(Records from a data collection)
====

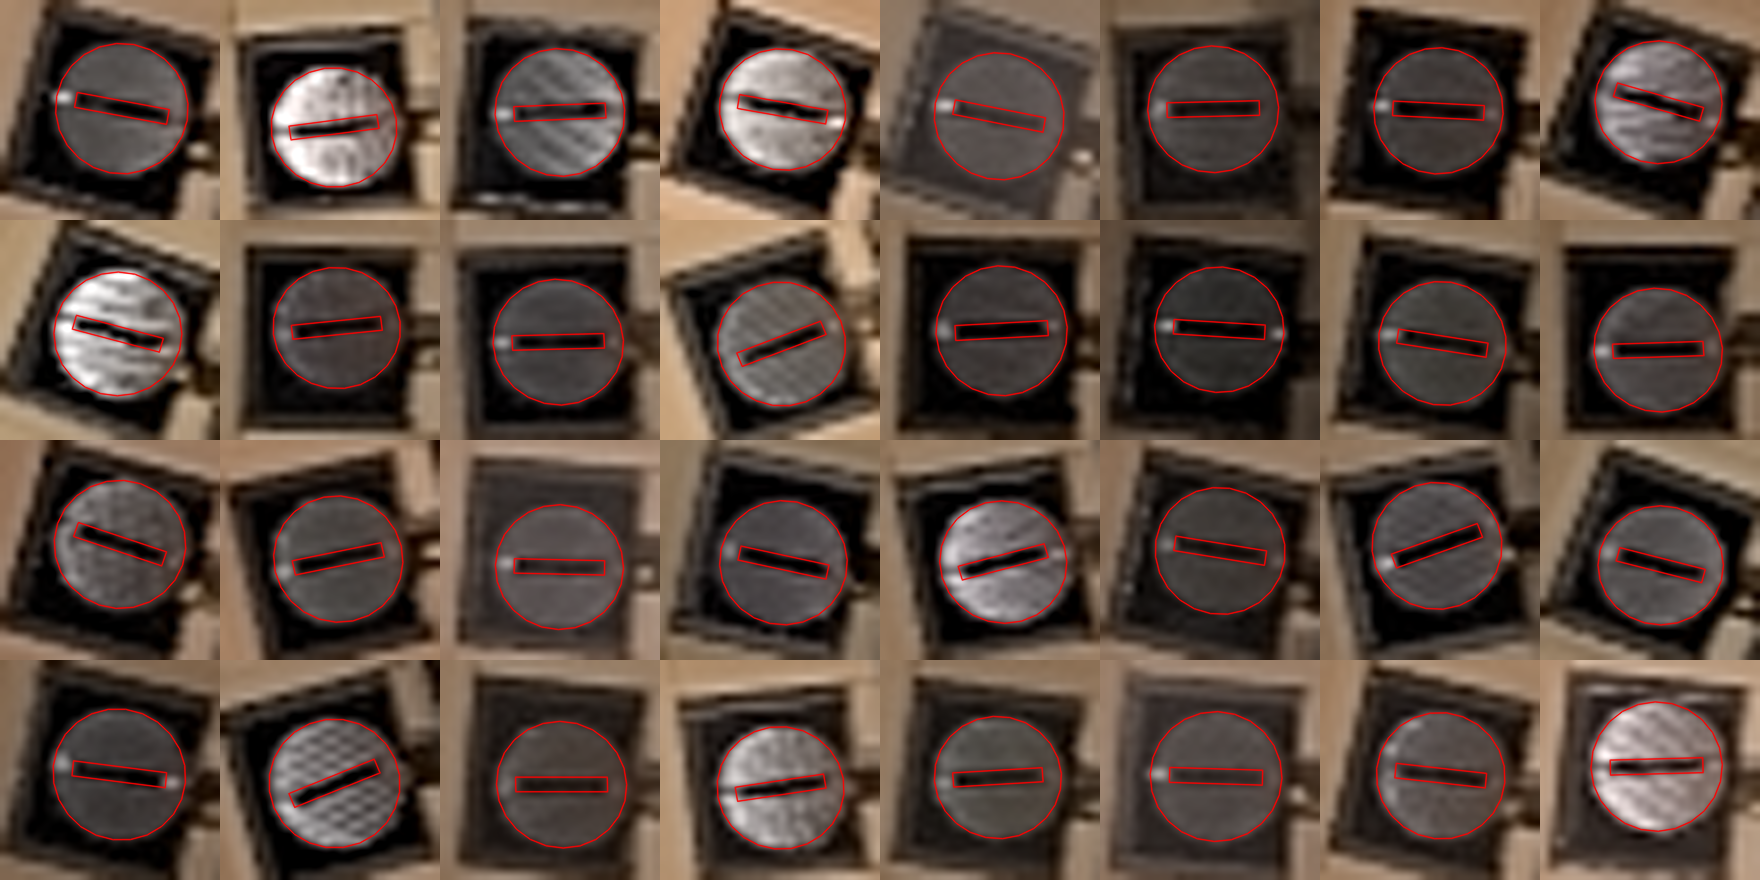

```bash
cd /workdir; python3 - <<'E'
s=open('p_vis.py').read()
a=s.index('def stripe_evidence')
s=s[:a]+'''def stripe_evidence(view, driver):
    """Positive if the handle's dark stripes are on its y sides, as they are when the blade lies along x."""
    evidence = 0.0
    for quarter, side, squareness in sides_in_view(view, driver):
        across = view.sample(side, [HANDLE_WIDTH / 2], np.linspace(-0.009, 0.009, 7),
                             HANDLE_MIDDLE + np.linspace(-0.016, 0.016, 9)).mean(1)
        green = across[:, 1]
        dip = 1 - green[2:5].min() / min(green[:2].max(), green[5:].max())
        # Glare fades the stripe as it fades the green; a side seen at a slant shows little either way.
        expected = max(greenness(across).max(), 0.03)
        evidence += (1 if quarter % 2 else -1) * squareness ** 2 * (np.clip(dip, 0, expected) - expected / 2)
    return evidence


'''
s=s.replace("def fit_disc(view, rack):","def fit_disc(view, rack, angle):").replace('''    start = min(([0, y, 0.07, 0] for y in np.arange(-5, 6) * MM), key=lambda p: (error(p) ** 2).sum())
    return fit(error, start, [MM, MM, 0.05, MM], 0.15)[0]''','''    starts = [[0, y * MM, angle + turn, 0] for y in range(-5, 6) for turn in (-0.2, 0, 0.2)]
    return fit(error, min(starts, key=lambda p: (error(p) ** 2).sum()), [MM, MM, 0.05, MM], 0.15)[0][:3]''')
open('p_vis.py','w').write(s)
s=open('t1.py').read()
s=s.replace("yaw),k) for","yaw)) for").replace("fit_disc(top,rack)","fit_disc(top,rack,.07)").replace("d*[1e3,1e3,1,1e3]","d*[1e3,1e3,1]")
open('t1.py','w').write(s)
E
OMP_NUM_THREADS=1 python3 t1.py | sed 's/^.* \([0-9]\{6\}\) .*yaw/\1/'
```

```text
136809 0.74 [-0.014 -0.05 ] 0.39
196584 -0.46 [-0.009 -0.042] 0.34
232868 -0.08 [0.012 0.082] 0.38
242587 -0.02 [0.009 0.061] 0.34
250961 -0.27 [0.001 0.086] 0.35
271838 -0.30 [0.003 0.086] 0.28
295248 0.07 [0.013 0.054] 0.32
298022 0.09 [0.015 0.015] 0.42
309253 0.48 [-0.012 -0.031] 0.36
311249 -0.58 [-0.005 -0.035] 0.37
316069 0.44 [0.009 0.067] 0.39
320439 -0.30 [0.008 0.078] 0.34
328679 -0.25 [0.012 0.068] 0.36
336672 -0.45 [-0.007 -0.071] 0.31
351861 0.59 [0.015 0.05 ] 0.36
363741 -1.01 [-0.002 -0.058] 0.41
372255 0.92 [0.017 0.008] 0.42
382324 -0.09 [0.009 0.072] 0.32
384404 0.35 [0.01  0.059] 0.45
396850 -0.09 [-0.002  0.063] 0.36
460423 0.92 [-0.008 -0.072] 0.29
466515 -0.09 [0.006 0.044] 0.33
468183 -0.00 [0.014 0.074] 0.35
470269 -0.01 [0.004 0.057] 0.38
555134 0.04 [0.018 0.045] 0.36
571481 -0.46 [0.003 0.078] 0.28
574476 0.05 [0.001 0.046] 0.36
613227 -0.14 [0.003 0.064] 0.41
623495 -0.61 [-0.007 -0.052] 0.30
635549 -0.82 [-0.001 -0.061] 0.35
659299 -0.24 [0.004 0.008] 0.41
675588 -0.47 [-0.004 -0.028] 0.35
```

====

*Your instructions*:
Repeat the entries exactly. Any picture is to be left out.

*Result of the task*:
```bash
cd /workdir; python3 - <<'E'
s=open('p_vis.py').read()
a=s.index('def stripe_evidence')
s=s[:a]+'''def stripe_evidence(view, driver):
    """Positive if the handle's dark stripes are on its y sides, as they are when the blade lies along x."""
    evidence = 0.0
    for quarter, side, squareness in sides_in_view(view, driver):
        across = view.sample(side, [HANDLE_WIDTH / 2], np.linspace(-0.009, 0.009, 7),
                             HANDLE_MIDDLE + np.linspace(-0.016, 0.016, 9)).mean(1)
        green = across[:, 1]
        dip = 1 - green[2:5].min() / min(green[:2].max(), green[5:].max())
        # Glare fades the stripe as it fades the green; a side seen at a slant shows little either way.
        expected = max(greenness(across).max(), 0.03)
        evidence += (1 if quarter % 2 else -1) * squareness ** 2 * (np.clip(dip, 0, expected) - expected / 2)
    return evidence


'''
s=s.replace("def fit_disc(view, rack):","def fit_disc(view, rack, angle):").replace('''    start = min(([0, y, 0.07, 0] for y in np.arange(-5, 6) * MM), key=lambda p: (error(p) ** 2).sum())
    return fit(error, start, [MM, MM, 0.05, MM], 0.15)[0]''','''    starts = [[0, y * MM, angle + turn, 0] for y in range(-5, 6) for turn in (-0.2, 0, 0.2)]
    return fit(error, min(starts, key=lambda p: (error(p) ** 2).sum()), [MM, MM, 0.05, MM], 0.15)[0][:3]''')
open('p_vis.py','w').write(s)
s=open('t1.py').read()
s=s.replace("yaw),k) for","yaw)) for").replace("fit_disc(top,rack)","fit_disc(top,rack,.07)").replace("d*[1e3,1e3,1,1e3]","d*[1e3,1e3,1]")
open('t1.py','w').write(s)
E
OMP_NUM_THREADS=1 python3 t1.py | sed 's/^.* \([0-9]\{6\}\) .*yaw/\1/'
```

```text
136809 0.74 [-0.014 -0.05 ] 0.39
196584 -0.46 [-0.009 -0.042] 0.34
232868 -0.08 [0.012 0.082] 0.38
242587 -0.02 [0.009 0.061] 0.34
250961 -0.27 [0.001 0.086] 0.35
271838 -0.30 [0.003 0.086] 0.28
295248 0.07 [0.013 0.054] 0.32
298022 0.09 [0.015 0.015] 0.42
309253 0.48 [-0.012 -0.031] 0.36
311249 -0.58 [-0.005 -0.035] 0.37
316069 0.44 [0.009 0.067] 0.39
320439 -0.30 [0.008 0.078] 0.34
328679 -0.25 [0.012 0.068] 0.36
336672 -0.45 [-0.007 -0.071] 0.31
351861 0.59 [0.015 0.05 ] 0.36
363741 -1.01 [-0.002 -0.058] 0.41
372255 0.92 [0.017 0.008] 0.42
382324 -0.09 [0.009 0.072] 0.32
384404 0.35 [0.01  0.059] 0.45
396850 -0.09 [-0.002  0.063] 0.36
460423 0.92 [-0.008 -0.072] 0.29
466515 -0.09 [0.006 0.044] 0.33
468183 -0.00 [0.014 0.074] 0.35
470269 -0.01 [0.004 0.057] 0.38
555134 0.04 [0.018 0.045] 0.36
571481 -0.46 [0.003 0.078] 0.28
574476 0.05 [0.001 0.046] 0.36
613227 -0.14 [0.003 0.064] 0.41
623495 -0.61 [-0.007 -0.052] 0.30
635549 -0.82 [-0.001 -0.061] 0.35
659299 -0.24 [0.004 0.008] 0.41
675588 -0.47 [-0.004 -0.028] 0.35
```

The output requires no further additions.